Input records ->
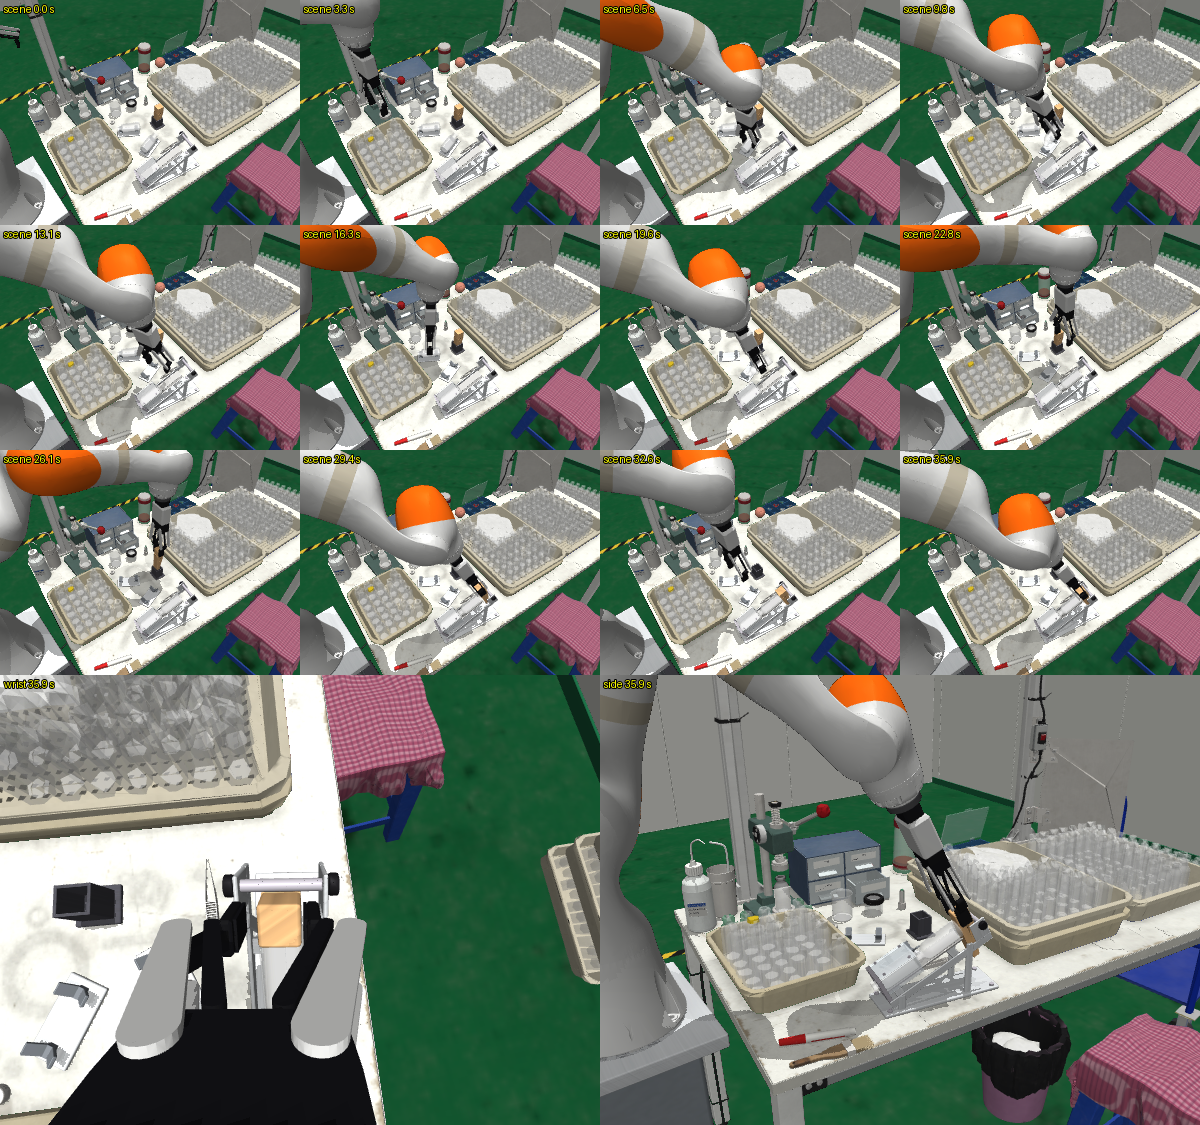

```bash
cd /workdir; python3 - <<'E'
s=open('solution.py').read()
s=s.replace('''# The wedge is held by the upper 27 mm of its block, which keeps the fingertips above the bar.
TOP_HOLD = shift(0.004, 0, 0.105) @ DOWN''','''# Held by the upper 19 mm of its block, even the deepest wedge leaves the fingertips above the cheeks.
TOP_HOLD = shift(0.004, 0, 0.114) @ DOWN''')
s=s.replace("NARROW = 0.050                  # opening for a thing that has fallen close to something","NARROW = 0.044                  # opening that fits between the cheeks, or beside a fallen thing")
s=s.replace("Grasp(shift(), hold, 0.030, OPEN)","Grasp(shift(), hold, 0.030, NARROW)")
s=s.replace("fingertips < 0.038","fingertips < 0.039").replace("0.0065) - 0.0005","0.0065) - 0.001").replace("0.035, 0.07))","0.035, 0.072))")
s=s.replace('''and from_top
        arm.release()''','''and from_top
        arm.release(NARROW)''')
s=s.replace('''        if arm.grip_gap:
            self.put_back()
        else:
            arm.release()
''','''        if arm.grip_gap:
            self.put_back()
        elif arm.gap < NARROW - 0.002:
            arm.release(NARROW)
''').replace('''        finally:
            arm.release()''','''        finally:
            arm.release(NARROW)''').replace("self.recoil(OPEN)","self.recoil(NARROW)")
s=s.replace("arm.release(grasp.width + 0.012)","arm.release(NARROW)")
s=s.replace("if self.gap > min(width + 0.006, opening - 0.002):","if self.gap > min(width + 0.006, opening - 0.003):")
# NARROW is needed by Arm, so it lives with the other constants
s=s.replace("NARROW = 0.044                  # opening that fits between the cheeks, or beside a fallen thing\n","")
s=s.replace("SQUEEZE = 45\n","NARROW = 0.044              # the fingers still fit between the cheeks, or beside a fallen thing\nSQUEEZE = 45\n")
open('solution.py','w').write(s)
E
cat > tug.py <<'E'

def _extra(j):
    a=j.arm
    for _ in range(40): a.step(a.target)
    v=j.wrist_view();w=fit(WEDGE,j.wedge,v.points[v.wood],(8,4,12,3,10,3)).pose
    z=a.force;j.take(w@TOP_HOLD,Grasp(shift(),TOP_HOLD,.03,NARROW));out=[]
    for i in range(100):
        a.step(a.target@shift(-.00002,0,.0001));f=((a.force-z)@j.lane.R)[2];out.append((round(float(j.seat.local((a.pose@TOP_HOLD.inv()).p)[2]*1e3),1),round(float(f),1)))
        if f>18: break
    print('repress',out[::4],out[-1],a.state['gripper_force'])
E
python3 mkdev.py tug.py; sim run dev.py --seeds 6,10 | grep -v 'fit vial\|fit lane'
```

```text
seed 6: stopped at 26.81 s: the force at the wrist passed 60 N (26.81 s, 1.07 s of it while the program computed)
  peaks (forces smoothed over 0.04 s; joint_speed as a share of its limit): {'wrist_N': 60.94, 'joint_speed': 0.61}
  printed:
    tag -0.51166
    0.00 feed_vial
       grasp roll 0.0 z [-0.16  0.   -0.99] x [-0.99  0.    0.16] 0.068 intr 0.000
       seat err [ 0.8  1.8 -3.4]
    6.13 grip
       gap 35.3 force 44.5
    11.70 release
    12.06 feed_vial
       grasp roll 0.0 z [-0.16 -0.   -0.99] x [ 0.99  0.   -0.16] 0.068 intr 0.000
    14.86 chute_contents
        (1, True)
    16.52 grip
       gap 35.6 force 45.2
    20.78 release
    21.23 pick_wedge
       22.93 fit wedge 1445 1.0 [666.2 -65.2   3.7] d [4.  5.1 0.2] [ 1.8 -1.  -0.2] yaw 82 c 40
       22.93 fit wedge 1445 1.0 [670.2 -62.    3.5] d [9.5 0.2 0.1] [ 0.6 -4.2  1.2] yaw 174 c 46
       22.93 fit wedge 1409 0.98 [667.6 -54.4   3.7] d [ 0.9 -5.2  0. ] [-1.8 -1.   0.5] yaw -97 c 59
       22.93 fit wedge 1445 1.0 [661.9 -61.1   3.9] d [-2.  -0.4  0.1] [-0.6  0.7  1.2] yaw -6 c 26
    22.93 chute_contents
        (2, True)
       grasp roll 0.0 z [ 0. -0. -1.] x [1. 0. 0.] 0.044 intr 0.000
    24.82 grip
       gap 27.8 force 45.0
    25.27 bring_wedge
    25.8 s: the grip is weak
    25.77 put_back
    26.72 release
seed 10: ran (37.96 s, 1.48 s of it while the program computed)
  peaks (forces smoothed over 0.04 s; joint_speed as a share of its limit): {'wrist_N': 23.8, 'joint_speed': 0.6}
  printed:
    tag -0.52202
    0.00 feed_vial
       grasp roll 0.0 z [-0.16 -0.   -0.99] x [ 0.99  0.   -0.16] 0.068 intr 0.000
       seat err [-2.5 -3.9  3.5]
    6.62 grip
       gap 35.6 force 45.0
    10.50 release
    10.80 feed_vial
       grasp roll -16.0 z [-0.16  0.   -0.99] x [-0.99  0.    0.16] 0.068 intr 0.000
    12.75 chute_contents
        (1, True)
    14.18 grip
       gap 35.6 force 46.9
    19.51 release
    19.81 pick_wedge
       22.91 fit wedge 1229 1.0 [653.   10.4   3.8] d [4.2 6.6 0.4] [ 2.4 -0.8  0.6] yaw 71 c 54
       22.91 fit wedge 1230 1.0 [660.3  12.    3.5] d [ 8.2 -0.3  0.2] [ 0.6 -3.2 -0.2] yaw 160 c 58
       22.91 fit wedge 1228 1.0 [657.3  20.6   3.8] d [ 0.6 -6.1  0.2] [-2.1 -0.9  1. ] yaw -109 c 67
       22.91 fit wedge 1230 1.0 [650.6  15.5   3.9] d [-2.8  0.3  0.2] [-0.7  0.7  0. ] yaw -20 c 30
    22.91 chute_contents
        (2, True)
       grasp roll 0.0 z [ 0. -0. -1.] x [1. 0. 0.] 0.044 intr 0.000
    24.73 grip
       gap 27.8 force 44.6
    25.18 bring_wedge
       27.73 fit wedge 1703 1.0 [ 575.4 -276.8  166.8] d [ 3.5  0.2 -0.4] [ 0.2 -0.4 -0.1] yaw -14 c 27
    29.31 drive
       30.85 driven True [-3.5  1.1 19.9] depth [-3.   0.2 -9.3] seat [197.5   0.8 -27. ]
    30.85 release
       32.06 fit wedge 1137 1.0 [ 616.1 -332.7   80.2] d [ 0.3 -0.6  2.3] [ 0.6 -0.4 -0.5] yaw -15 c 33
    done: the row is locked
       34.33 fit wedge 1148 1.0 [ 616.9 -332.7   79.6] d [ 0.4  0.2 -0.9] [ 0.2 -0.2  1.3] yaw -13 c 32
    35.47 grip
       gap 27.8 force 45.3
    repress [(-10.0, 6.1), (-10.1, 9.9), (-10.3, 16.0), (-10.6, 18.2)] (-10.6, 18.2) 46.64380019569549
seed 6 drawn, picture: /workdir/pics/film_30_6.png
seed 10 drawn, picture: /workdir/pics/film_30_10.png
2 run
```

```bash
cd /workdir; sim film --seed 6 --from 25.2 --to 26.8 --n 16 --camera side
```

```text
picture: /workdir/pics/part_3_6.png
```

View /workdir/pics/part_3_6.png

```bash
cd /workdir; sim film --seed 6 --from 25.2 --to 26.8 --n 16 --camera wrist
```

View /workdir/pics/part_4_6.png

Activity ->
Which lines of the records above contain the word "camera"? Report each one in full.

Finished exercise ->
cd /workdir; sim film --seed 6 --from 25.2 --to 26.8 --n 16 --camera side
cd /workdir; sim film --seed 6 --from 25.2 --to 26.8 --n 16 --camera wrist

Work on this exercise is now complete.